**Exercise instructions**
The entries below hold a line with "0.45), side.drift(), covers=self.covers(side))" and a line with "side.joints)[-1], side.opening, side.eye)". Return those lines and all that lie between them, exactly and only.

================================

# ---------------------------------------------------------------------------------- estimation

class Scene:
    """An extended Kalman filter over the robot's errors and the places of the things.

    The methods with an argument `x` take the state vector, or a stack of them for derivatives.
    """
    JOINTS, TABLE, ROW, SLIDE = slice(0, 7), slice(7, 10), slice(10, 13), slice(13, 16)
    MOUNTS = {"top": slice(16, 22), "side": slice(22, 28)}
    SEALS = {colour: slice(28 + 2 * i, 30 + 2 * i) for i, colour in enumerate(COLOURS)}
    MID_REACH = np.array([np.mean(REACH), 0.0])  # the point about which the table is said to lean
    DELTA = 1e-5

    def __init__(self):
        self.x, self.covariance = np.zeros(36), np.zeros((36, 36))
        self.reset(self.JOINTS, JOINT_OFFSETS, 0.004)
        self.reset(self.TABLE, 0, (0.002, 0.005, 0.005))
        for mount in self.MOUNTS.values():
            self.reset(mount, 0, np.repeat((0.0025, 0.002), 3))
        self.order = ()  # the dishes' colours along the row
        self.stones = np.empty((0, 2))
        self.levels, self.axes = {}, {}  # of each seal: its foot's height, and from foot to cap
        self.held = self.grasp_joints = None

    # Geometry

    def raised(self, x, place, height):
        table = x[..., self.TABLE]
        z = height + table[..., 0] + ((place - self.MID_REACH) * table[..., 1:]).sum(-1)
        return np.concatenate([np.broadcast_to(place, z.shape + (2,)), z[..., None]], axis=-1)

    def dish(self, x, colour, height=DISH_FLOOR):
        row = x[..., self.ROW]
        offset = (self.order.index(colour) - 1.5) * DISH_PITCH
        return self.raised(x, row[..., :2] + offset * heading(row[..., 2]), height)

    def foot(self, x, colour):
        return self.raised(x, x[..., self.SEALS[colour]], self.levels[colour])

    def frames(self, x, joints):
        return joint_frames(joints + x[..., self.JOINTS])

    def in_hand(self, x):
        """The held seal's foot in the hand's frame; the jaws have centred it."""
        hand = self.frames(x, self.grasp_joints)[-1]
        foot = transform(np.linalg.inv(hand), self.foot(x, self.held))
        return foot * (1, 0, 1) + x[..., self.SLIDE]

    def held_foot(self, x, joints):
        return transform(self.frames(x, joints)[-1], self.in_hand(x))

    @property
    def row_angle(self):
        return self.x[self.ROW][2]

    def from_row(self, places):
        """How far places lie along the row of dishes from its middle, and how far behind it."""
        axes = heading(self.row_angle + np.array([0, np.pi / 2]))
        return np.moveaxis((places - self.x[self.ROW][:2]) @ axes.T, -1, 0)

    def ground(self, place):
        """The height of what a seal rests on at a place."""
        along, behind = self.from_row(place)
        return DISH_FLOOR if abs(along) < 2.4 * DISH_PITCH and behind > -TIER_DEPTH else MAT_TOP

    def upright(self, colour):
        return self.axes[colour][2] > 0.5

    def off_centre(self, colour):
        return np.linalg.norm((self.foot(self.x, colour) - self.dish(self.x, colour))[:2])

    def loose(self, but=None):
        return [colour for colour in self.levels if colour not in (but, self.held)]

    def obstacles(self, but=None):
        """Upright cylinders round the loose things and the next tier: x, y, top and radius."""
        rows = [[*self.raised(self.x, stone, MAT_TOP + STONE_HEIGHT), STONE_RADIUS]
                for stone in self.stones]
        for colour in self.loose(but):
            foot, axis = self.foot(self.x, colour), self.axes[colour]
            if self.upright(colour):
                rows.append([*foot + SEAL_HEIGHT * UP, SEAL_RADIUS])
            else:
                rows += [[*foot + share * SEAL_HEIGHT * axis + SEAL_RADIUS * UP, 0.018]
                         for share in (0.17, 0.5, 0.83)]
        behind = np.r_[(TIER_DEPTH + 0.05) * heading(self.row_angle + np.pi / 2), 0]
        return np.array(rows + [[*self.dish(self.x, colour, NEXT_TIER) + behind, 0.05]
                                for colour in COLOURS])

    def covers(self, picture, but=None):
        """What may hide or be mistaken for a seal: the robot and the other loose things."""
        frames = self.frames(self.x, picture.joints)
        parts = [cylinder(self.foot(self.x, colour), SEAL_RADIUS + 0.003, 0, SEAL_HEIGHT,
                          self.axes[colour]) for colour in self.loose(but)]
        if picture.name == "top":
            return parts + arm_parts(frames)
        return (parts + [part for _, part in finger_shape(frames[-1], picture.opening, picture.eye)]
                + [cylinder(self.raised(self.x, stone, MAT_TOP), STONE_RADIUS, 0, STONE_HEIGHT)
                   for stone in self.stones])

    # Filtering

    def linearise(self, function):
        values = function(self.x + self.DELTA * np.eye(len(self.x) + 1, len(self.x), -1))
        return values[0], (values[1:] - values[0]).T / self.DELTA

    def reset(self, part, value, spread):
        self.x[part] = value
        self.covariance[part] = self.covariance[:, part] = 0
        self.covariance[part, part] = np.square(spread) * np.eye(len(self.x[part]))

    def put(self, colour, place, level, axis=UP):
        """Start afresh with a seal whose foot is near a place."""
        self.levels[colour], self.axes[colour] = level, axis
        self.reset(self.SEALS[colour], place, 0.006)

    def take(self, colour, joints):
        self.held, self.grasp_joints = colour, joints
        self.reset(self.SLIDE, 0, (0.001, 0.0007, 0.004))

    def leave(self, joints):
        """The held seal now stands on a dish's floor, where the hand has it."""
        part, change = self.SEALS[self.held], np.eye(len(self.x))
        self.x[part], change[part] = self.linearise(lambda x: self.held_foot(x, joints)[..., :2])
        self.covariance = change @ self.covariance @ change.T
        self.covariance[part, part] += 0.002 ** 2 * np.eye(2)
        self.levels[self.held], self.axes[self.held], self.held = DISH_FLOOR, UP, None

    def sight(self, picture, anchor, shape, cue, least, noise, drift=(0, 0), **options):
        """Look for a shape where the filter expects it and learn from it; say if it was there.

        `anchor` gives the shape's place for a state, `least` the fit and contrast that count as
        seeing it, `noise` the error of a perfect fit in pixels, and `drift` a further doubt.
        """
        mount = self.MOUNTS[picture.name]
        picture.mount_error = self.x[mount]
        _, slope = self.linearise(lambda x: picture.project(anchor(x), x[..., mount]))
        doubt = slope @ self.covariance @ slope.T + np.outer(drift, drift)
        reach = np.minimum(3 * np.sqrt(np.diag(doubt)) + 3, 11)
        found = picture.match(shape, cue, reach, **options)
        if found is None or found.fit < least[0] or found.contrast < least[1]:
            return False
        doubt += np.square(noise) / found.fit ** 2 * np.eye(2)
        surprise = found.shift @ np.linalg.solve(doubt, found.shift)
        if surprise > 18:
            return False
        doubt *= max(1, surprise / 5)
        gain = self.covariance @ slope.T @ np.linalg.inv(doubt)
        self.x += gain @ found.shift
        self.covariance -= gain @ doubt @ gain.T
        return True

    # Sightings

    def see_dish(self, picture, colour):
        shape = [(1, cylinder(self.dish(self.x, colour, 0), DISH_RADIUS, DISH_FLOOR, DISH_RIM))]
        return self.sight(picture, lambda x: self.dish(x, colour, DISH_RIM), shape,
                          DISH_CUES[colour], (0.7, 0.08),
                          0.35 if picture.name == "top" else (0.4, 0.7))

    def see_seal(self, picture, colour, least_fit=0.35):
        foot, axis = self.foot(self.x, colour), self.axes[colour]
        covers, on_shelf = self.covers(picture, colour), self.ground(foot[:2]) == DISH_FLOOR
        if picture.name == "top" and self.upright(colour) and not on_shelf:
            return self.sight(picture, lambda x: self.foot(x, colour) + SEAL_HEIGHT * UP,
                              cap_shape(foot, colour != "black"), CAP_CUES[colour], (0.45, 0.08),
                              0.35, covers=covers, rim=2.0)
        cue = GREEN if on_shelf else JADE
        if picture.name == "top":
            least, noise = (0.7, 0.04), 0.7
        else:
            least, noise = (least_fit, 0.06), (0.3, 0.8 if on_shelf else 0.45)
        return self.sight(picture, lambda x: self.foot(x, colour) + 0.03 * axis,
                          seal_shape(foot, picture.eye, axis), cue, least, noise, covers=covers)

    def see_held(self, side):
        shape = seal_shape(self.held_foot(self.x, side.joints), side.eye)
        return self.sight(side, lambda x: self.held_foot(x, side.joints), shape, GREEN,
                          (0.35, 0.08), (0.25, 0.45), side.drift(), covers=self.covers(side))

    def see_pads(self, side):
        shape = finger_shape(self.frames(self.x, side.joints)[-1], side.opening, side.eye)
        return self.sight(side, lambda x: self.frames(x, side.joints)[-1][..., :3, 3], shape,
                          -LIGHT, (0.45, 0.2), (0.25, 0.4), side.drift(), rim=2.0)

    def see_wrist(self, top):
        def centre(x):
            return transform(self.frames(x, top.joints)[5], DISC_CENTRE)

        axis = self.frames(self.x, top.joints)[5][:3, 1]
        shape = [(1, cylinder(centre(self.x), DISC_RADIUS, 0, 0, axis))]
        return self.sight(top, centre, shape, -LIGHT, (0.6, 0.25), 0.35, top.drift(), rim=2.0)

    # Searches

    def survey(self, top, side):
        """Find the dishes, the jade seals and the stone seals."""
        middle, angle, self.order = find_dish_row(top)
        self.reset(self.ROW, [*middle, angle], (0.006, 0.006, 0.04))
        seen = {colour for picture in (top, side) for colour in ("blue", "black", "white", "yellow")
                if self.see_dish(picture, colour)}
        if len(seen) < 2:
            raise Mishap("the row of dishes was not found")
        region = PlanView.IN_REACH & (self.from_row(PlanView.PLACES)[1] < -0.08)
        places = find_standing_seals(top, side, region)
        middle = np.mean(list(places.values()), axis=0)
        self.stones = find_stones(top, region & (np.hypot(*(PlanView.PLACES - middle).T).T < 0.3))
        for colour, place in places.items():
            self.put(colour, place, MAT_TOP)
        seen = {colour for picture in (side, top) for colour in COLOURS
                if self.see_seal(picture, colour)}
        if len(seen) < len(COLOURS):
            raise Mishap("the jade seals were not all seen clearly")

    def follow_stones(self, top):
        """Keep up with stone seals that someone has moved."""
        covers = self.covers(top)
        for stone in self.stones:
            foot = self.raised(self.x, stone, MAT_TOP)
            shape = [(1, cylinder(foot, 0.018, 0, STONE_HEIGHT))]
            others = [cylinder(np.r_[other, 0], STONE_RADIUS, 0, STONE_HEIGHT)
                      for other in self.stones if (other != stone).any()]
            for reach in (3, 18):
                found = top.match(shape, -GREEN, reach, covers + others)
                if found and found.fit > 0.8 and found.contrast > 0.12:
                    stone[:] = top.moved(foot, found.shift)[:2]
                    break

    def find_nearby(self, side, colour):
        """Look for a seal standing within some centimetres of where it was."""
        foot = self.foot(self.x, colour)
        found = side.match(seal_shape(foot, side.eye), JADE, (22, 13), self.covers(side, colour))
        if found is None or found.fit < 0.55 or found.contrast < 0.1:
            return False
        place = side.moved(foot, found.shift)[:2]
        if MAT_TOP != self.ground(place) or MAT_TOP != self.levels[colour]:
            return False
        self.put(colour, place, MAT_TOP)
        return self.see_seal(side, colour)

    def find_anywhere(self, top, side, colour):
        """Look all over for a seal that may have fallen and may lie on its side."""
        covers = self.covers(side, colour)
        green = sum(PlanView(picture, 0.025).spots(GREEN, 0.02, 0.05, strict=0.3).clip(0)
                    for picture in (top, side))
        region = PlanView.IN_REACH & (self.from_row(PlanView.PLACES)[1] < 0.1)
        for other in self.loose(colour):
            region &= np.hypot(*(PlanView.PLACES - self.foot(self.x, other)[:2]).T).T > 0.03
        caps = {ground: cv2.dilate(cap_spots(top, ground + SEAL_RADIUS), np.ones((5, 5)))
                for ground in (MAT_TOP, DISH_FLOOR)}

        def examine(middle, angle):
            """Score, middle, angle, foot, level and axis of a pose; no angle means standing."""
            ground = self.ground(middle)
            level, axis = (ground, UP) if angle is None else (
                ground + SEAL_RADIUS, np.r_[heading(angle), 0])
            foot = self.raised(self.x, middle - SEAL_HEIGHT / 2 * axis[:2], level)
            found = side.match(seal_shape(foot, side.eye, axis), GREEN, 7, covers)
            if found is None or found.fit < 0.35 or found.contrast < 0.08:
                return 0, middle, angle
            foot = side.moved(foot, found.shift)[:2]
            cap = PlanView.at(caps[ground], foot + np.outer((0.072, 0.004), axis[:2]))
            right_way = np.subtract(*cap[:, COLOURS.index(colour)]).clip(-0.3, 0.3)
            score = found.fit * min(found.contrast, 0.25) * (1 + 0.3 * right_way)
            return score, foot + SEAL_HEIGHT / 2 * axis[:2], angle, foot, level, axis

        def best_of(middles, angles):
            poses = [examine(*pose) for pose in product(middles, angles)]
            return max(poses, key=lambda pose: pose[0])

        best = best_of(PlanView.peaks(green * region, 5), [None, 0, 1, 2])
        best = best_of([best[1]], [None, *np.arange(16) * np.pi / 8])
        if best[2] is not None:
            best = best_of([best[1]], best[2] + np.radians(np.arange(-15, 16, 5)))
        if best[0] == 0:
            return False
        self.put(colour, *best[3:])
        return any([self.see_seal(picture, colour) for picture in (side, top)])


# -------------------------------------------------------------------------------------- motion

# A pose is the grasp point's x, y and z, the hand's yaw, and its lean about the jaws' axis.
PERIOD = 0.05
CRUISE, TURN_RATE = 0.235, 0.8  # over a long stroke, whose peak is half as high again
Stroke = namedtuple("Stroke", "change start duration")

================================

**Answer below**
                          (0.35, 0.08), (0.25, 0.45), side.drift(), covers=self.covers(side))

    def see_pads(self, side):
        shape = finger_shape(self.frames(self.x, side.joints)[-1], side.opening, side.eye)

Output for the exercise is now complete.